J’imagine que les nombreuses critiques / bémols peuvent être légitimes, je ne sais pas ce qui est cliché ou exagéré dans ses récits nordiques, la seule chose que je sais c’est que j’ai aime lire ce roman, j’ai aimé les va-et-viens historiques dans lesquels je ne me suis pas perdue, j’ai aussi aimé l’histoire d’amour-haine qui crédible ou pas, est bien écrite et donne envie de tourner la page. Et au final, c’est ça qui importe
Nord Alice est un livre d'amour tourmenté, bien écrit, mais malgré tout quelquefois difficile à suivre et à comprendre. Ce n'est qu'en approchant de la fin que l'on réussit à faire le lien entre les histoires des différents personnages et que l'on comprend pourquoi l’auteur nous les raconte.
Plusieurs commentaires m’ont dérangé. Je me suis souvent demandé si l’auteur connaissait le Nord. Beaucoup de haine et de violence, à mon avis, inutiles au récit. Mis à part quelques réflexions intéressantes, ce livre m’a déplu et laissée perplexe.

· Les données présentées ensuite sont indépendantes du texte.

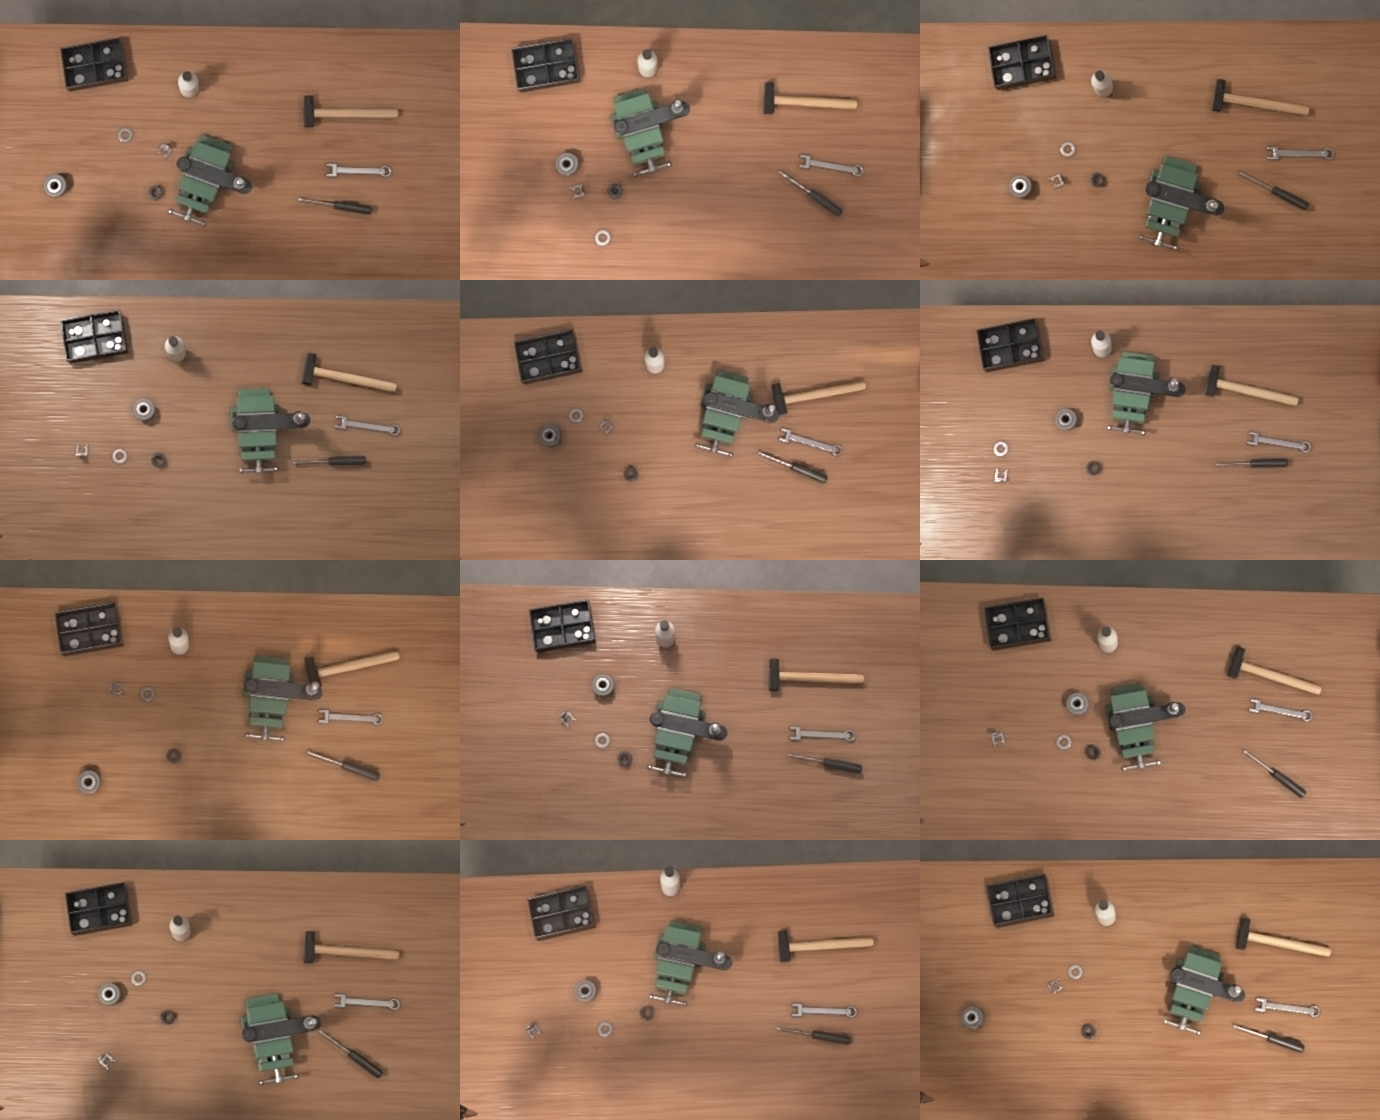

L’auteur nous emporte dans l’histoire d’amour, intime, sincère et en même temps brûlant d’intensité, entre les peurs, les doutes des personnages. La beauté du Nord décrite y est entrecoupée d’images violentes et brutales reflétant la réalité de ce territoire.
J’ai bien aimé - les moments où il raconte la vie de ses prédécesseurs sont très bons, les moments où il pense à Alice sont très longs. Belle lecture légère, à prendre page par page (pour prendre le temps de prendre le temps) mais ne pas s’attendre à une fin incroyable..!

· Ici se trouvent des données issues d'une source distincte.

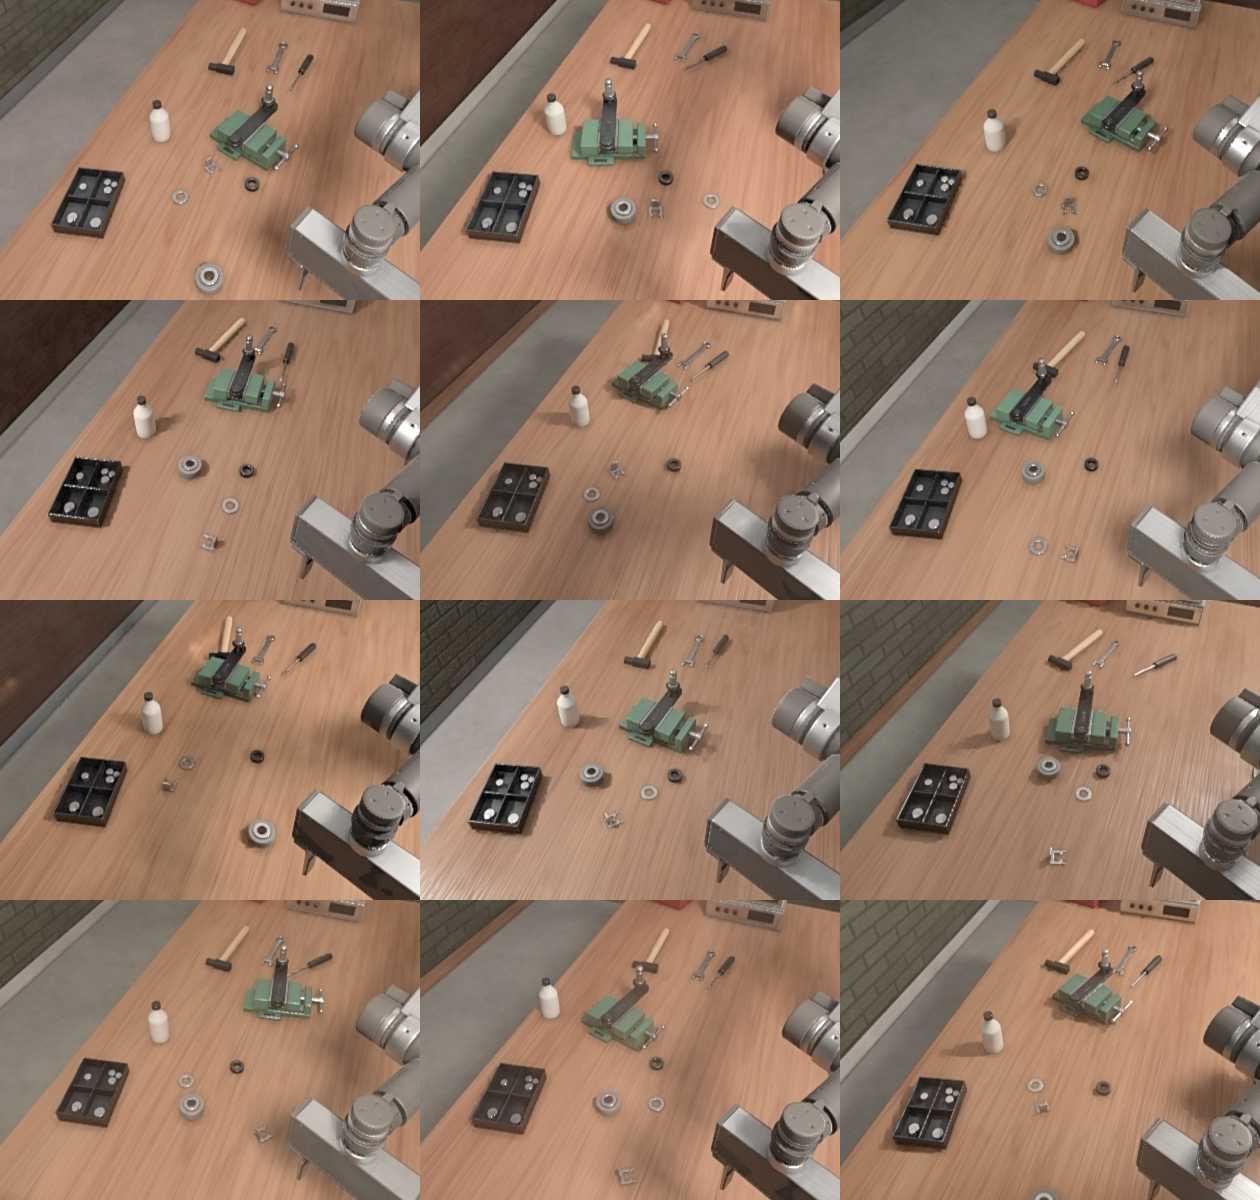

Un mélange très intéressant d’histoire, de communauté, de généalogie, de médecine et d’amour. J’ai aimé le point de vue très ouvert et cru sur la sexualité du protagoniste, dans ses beaux comme moins beaux aspects. Par contre, je n’ai pas compris la fin, ce qui m’a déçue un peu.
3.5 ⭐ Un livre magnifique sur les thèmes de la filiation, de l'amour, du désir obsessionnel, du territoire. L'auteur nous transmet de superbes images. Quelques redondances et certains clichés.